For anatomical reference and optimal warping of functional brain images into stereotactic standard space, a bias‐field corrected magnetization prepared double rapid‐acquisition gradient‐echo sequence with adiabatic inversion recovery (MP2RAGE) (McRae et al. 2010) were measured (TR = 5000 ms, TE = 2.91 ms, Times to inversion (TI) = 700/2500 ms, isometric voxel size = 1 × 1 × 1 mm^3^).
Processing of Brain Images
2.5
Data analysis was conducted using Statistical Parametric Mapping (SPM12, Wellcome Department of Imaging Neuroscience, London, UK, http://www.fil.ion.ucl.ac.uk/spm/).
Before submitting images to the SPM‐pipeline, all images were manually inspected for strong artifacts, reoriented to roughly match the orientation of the brain template of the International Consortium for Brain Mapping (ICBM; http://www.loni.ucla.edu/ICBM/), and the origin was set to the anterior commissure.
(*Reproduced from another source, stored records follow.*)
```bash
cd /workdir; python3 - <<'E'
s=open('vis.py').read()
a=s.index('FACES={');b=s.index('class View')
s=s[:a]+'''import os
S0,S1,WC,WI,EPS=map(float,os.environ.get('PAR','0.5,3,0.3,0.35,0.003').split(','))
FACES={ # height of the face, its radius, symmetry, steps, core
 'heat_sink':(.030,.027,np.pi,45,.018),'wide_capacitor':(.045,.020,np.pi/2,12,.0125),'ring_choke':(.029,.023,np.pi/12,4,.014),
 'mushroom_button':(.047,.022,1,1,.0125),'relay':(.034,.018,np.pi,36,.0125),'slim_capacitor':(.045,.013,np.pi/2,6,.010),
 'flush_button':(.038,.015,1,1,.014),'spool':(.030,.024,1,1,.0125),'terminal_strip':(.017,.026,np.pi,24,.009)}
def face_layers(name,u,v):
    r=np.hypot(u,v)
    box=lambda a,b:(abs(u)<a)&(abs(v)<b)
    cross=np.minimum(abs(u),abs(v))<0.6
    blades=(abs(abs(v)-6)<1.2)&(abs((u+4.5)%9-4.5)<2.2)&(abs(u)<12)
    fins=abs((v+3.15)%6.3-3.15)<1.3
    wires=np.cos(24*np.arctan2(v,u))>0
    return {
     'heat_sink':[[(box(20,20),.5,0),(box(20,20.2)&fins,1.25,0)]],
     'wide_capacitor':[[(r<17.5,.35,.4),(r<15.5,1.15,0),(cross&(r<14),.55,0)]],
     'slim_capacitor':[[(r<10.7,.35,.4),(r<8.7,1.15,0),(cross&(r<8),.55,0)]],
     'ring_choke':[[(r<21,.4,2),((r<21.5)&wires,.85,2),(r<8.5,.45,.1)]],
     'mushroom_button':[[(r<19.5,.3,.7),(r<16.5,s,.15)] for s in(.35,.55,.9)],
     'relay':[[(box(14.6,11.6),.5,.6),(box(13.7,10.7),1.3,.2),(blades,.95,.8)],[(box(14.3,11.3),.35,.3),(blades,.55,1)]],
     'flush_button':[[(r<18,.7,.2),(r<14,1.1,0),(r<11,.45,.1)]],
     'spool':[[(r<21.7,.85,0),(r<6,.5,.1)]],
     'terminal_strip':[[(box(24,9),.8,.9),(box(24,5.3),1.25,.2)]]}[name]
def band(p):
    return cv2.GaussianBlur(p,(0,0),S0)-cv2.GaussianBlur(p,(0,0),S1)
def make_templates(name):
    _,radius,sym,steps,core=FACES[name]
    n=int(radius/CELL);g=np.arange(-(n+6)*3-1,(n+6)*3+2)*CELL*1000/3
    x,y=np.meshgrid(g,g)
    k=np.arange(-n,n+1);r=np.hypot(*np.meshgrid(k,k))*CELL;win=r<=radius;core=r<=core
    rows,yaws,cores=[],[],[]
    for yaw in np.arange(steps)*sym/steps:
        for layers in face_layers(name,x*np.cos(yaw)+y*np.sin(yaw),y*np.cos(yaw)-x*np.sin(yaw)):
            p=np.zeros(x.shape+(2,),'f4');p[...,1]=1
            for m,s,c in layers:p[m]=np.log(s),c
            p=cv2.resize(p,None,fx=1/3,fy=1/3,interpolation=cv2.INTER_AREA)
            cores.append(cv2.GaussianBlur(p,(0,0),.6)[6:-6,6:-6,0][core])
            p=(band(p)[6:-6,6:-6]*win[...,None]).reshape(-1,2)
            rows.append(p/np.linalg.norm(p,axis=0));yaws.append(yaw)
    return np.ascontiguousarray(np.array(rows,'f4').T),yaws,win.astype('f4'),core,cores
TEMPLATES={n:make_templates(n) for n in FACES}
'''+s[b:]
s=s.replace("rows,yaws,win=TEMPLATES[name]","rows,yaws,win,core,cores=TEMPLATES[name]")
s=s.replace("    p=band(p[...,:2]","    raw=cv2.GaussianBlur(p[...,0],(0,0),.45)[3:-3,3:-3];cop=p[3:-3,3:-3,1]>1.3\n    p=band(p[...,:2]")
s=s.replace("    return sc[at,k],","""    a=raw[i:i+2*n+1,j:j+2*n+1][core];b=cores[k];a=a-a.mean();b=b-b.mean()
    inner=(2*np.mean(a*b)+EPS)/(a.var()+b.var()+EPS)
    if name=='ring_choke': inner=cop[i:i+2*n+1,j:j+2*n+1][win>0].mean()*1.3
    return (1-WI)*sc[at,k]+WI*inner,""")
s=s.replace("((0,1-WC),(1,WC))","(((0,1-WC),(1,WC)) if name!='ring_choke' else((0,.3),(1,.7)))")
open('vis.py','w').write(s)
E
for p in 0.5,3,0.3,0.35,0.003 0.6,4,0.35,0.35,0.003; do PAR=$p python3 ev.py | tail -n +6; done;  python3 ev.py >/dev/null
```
Functional images were then corrected for acquisition delay, head motion, and nonlinear image distortions. A mean image was computed from artifact‐corrected functional time series. The structural MP2RAGE image was then co‐registered on this mean image, segmented into tissue classes, and warped into ICBM‐space using the unified segmentation algorithm described by Ashburner and Friston (2005). Using the linear and nonlinear warping parameters estimated during the segmentation process, also preprocessed functional images were transformed into ICBM‐space, resampled (voxel size = 3 × 3 × 3 mm^3^), and spatially smoothed using an isotropic Gaussian kernel (full width at half maximum, FWHM = 8 mm).
Modeling of Individual BR and FC
2.6
Most psycho–physiological EP studies evaluate the effects of standardized emotional stimuli on a psychophysiological parameter. These stimuli are usually defined by valence and arousal values as rated by standard reference populations. It is, however, well known that the emotional experience induced by a given stimulus varies considerably between individual subjects (Hoemann et al. 2020). To account for this source of variance, in the present study, we not only ascertained the BR as a function of standardized emotional image category but also the BR as a function of individual reported emotional valence and arousal of each picture.
To simplify the modelling and minimize collinearity among regressors (Mumford et al. 2015), we used three distinct models for each participant.
Model 1: BR (see Glossary in Supporting Information) during picture presentation was modeled for each emotional category separately by means of boxcar functions with uniform amplitudes (three regressors).
Model 2: To assess brain–behavior correlations, BR during picture presentation was modeled for valence and arousal separately by means of boxcar functions with amplitudes according to the SAM ratings (two regressors, parametrically modulated). Additionally, the mean response during image perception was modeled by a third regressor of boxcar functions with uniform amplitudes (one regressor).
Model 3: Differences in FC (see Glossary in Supporting Information) between amygdalae and distant brain regions as a function of image category were modeled using the psycho–physiological interaction approach (PPI, see Glossary in Supporting Information) (Friston et al. 1997; Gitelman et al. 2003). Seeds were left and right amygdalae as defined in Human Brainnetome atlas (https://atlas.brainnetome.org) (Fan et al. 2016). First eigenvariate time series were extracted from these seeds and two PPI regressors (NEG‐NEU; POS‐NEU) were created according to Gitelman et al. (Gitelman et al. 2003). The seed time series and the resulting PPI regressors were included in the model (three regressors), along with the task regressors (three regressors). PPI analyses were computed for left and right amygdala separately.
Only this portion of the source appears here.